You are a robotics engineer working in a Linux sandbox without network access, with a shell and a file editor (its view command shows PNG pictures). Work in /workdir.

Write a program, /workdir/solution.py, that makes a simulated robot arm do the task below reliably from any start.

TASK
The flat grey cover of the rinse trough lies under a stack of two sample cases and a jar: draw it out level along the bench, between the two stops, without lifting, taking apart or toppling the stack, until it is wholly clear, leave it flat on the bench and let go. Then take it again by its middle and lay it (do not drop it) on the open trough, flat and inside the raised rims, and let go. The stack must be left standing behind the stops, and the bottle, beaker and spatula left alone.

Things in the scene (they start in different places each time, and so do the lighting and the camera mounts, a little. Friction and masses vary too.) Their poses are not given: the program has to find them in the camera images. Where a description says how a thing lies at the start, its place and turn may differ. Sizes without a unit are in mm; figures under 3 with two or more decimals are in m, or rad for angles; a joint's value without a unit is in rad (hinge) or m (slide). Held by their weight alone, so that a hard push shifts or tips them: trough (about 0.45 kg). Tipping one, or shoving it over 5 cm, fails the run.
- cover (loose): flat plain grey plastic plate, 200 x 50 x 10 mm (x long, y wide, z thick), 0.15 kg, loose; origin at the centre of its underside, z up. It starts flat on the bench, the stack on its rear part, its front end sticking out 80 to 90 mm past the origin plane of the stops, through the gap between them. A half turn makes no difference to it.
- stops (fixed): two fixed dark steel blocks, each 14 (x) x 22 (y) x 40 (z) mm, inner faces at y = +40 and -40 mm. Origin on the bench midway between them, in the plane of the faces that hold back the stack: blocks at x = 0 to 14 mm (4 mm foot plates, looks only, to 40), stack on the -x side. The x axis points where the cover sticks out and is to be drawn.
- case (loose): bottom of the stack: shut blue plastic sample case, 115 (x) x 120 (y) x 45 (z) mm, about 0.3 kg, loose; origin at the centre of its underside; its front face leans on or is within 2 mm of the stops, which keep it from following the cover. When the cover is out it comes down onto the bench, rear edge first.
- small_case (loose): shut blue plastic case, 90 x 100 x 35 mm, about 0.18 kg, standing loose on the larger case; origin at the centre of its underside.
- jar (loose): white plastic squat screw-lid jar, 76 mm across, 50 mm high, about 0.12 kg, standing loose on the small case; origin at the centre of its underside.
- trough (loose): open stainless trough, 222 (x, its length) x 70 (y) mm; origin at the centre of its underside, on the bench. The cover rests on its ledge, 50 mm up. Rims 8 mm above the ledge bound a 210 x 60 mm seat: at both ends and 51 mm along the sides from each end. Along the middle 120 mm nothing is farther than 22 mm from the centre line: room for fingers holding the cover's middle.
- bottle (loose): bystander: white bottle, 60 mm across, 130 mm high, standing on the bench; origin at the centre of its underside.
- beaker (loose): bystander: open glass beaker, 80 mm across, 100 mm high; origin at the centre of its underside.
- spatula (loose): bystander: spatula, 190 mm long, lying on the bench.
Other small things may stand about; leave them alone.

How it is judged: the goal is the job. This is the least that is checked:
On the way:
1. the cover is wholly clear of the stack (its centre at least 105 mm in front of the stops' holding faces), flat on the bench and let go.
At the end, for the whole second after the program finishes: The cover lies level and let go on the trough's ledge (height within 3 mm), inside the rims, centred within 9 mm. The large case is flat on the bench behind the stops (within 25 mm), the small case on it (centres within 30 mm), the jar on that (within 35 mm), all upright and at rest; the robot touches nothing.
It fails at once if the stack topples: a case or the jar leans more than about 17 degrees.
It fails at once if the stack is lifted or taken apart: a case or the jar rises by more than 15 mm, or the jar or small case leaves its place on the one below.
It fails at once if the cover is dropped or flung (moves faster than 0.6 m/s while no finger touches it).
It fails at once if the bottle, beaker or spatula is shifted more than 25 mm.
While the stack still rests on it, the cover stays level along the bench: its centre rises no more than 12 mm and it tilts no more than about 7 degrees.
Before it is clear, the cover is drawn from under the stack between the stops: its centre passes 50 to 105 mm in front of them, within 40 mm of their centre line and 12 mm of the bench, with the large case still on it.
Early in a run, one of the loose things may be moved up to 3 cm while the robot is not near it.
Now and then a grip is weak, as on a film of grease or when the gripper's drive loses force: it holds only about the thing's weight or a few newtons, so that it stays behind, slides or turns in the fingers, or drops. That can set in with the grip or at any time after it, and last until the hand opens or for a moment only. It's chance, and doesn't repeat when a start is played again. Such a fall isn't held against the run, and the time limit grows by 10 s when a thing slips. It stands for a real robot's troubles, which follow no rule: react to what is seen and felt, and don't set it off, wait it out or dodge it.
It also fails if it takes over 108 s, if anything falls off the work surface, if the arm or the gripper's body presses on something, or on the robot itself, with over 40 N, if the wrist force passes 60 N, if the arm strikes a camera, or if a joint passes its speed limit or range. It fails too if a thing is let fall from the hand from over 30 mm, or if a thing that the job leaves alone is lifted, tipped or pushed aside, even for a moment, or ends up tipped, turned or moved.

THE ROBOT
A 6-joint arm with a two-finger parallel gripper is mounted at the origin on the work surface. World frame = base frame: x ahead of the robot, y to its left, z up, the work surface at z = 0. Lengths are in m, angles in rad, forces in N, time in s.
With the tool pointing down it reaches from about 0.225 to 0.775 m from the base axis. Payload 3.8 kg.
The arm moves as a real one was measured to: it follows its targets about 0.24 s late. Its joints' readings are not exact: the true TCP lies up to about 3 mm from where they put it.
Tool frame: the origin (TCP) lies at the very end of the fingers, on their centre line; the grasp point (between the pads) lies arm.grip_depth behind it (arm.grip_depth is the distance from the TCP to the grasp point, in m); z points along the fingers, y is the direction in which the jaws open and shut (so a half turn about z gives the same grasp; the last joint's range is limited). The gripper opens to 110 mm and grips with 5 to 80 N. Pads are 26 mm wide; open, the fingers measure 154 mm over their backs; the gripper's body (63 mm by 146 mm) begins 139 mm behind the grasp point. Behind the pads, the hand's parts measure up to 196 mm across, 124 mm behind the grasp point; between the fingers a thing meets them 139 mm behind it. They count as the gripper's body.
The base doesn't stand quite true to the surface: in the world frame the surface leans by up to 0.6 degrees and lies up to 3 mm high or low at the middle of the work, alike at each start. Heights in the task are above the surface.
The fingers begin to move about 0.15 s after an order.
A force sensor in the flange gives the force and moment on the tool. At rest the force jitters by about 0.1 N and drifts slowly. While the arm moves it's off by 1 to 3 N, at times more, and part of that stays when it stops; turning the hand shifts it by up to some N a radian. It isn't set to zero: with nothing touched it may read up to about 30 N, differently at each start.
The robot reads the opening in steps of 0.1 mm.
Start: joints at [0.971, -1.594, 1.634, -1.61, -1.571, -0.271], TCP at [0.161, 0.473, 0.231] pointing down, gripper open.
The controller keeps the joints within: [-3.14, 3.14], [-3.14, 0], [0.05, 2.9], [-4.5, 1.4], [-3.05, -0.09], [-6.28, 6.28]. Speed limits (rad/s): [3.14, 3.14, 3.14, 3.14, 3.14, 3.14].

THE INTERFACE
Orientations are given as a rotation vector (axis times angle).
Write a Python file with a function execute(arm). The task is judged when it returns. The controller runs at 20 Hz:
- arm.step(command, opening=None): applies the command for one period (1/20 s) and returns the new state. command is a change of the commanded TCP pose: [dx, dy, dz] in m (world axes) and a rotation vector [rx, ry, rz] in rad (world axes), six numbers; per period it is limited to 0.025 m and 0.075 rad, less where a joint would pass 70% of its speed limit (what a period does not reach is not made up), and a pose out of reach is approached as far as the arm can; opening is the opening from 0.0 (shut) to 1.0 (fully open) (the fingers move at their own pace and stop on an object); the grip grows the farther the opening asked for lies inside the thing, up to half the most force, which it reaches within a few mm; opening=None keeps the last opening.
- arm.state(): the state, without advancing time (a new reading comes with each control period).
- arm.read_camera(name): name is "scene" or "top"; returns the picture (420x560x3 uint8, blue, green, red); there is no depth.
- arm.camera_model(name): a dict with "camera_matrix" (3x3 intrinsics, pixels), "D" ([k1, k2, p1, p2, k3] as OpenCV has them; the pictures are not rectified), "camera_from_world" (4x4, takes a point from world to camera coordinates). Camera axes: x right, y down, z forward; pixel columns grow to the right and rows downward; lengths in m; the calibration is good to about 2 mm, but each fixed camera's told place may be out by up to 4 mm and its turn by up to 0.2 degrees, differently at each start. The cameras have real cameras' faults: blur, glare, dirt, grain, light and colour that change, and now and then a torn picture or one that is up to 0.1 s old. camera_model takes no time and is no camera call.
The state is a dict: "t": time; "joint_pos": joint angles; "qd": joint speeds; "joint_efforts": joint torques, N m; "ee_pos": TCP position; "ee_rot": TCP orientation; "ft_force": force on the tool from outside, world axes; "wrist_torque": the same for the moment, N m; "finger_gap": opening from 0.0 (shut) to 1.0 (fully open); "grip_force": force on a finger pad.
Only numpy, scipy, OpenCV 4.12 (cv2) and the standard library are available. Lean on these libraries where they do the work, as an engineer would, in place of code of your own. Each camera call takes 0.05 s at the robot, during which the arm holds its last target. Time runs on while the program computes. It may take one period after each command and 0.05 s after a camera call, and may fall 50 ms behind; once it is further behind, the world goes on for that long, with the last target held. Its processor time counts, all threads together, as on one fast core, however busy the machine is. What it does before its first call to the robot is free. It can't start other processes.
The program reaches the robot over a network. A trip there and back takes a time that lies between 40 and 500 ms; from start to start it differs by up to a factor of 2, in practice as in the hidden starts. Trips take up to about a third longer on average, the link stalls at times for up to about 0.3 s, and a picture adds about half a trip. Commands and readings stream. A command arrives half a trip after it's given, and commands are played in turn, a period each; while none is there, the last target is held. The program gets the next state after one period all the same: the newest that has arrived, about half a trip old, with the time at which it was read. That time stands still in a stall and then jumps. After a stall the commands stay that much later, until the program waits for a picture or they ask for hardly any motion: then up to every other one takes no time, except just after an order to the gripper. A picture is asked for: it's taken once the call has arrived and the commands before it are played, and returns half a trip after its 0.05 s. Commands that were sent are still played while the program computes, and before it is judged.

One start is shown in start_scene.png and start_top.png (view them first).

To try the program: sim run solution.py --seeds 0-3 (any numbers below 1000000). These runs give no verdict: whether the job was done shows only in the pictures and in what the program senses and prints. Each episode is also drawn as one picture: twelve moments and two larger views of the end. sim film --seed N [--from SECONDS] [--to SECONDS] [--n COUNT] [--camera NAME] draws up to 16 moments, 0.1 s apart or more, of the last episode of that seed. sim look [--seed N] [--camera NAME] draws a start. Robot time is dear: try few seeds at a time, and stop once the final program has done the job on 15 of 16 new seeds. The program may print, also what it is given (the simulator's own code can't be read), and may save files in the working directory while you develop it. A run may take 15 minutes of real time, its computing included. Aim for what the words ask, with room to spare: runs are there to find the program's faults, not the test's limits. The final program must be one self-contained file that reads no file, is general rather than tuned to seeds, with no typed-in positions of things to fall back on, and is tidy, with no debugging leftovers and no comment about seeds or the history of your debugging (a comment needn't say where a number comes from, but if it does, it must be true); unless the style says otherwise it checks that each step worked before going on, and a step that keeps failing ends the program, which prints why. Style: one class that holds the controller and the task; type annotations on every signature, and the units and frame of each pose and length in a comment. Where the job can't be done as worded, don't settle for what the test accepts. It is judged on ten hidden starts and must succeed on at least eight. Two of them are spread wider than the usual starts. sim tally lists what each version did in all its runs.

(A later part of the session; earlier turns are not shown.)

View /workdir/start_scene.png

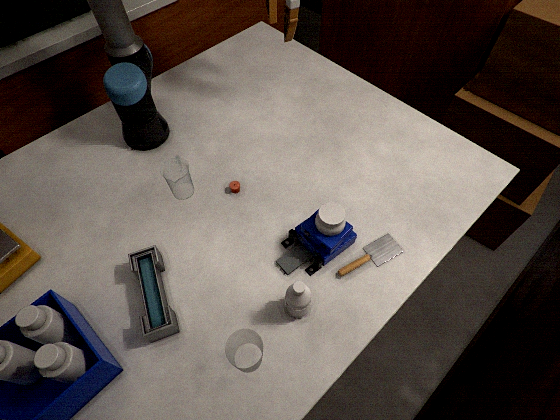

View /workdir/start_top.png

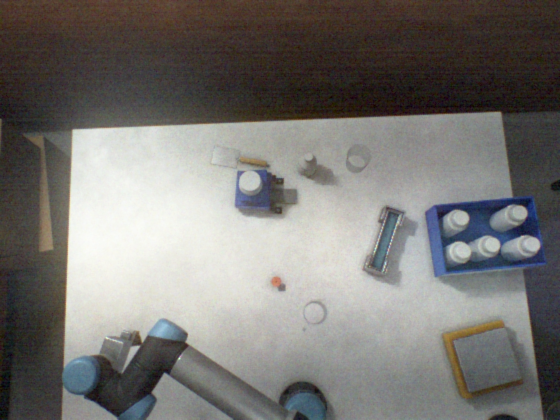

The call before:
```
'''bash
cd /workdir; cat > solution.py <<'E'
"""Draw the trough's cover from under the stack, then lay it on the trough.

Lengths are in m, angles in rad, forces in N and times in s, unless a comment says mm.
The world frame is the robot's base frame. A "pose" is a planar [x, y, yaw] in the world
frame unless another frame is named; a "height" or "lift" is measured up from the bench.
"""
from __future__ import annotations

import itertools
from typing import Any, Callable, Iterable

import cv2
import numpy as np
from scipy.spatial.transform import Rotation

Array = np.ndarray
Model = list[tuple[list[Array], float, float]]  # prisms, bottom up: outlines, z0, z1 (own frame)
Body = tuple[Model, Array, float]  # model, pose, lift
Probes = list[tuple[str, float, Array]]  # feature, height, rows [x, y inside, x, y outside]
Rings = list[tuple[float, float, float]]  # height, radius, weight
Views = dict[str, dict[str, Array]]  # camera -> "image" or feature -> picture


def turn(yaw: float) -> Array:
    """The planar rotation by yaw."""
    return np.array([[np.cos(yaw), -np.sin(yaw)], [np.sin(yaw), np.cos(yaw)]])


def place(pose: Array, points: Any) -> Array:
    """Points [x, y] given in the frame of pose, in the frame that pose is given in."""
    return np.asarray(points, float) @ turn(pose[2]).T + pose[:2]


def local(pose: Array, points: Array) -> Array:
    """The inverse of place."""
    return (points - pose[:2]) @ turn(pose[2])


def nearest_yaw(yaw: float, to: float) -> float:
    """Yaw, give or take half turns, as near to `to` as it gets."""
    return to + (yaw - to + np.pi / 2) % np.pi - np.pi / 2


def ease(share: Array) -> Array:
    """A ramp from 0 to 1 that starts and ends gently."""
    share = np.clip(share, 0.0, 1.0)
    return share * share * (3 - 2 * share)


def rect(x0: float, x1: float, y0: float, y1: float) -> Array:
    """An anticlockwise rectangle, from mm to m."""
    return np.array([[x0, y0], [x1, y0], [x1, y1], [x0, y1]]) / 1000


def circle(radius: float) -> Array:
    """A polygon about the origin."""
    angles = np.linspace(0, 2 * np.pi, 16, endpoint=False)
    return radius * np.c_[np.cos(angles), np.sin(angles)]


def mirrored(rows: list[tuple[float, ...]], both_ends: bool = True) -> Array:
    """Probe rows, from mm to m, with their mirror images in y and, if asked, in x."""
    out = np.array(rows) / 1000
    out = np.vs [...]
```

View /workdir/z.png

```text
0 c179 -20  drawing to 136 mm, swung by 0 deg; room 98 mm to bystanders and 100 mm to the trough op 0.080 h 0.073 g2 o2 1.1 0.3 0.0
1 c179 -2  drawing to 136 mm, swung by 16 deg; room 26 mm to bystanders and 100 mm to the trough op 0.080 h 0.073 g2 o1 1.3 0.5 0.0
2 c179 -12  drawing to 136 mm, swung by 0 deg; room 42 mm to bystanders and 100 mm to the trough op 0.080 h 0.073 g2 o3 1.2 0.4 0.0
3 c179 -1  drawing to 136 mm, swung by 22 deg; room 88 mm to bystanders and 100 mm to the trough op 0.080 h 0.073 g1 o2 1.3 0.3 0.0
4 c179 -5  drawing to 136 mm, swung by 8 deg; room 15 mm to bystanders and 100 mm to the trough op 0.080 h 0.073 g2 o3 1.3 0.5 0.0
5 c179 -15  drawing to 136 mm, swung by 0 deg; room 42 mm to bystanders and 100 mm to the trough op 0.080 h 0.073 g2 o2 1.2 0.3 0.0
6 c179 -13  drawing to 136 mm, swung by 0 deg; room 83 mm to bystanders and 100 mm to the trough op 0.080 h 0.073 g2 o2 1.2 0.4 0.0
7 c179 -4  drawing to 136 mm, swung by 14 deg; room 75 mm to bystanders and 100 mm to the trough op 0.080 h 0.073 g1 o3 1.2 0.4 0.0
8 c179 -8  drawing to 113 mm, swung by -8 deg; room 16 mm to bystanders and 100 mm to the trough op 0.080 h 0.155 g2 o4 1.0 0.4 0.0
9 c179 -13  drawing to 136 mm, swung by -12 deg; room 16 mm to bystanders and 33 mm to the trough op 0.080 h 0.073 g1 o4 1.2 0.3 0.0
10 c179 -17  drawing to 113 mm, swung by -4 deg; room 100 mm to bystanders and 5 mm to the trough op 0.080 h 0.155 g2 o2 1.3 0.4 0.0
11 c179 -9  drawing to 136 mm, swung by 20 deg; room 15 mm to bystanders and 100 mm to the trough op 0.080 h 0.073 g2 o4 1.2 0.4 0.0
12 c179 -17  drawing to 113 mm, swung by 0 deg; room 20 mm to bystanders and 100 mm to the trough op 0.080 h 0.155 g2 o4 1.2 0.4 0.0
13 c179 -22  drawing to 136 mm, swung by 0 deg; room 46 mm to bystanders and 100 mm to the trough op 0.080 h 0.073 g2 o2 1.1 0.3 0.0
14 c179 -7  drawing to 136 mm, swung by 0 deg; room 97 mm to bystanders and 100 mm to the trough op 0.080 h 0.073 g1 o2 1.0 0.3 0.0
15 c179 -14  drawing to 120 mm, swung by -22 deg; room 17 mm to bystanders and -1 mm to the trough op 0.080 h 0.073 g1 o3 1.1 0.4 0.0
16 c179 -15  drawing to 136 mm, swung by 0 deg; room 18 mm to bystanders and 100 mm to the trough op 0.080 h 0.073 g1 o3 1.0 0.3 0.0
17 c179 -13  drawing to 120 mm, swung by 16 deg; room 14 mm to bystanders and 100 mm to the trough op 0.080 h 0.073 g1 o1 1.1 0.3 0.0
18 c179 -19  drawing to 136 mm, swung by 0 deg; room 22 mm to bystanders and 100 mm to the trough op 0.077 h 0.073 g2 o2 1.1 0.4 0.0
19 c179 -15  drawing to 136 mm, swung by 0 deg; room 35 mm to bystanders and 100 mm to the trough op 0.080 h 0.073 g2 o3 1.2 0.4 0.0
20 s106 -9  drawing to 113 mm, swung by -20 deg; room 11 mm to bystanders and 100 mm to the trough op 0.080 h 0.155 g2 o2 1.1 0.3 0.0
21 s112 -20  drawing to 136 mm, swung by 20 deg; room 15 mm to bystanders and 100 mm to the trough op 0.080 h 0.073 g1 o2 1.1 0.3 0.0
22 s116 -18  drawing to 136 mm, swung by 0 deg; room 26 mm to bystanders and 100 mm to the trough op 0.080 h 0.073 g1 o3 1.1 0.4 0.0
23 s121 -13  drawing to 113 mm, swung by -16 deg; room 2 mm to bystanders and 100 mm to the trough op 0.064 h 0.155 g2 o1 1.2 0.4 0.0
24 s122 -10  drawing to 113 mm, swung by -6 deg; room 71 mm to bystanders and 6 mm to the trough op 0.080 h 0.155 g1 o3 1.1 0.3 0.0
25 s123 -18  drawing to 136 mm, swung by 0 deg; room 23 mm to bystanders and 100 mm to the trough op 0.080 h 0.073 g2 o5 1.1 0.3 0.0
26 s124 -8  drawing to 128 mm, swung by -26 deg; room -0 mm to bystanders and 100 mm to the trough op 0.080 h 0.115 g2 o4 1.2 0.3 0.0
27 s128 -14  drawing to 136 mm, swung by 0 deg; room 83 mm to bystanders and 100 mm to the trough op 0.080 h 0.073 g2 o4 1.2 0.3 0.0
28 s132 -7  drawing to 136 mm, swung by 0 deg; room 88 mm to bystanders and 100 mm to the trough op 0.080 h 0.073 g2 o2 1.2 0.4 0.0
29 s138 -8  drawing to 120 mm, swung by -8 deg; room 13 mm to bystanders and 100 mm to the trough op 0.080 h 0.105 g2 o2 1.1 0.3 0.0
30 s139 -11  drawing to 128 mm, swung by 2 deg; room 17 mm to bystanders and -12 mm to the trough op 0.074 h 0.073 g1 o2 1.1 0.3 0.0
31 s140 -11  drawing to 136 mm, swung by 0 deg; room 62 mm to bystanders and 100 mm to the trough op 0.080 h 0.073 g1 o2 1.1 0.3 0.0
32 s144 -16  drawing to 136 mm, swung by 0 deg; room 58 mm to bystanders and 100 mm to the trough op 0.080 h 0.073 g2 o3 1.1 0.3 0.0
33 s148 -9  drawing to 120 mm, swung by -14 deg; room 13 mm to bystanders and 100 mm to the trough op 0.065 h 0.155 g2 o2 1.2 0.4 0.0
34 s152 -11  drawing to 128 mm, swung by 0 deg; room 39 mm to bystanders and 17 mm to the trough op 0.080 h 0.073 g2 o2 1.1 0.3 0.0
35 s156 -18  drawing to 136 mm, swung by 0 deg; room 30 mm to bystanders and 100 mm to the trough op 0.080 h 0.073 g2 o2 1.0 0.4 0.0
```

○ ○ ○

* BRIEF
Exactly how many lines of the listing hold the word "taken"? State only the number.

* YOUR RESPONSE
2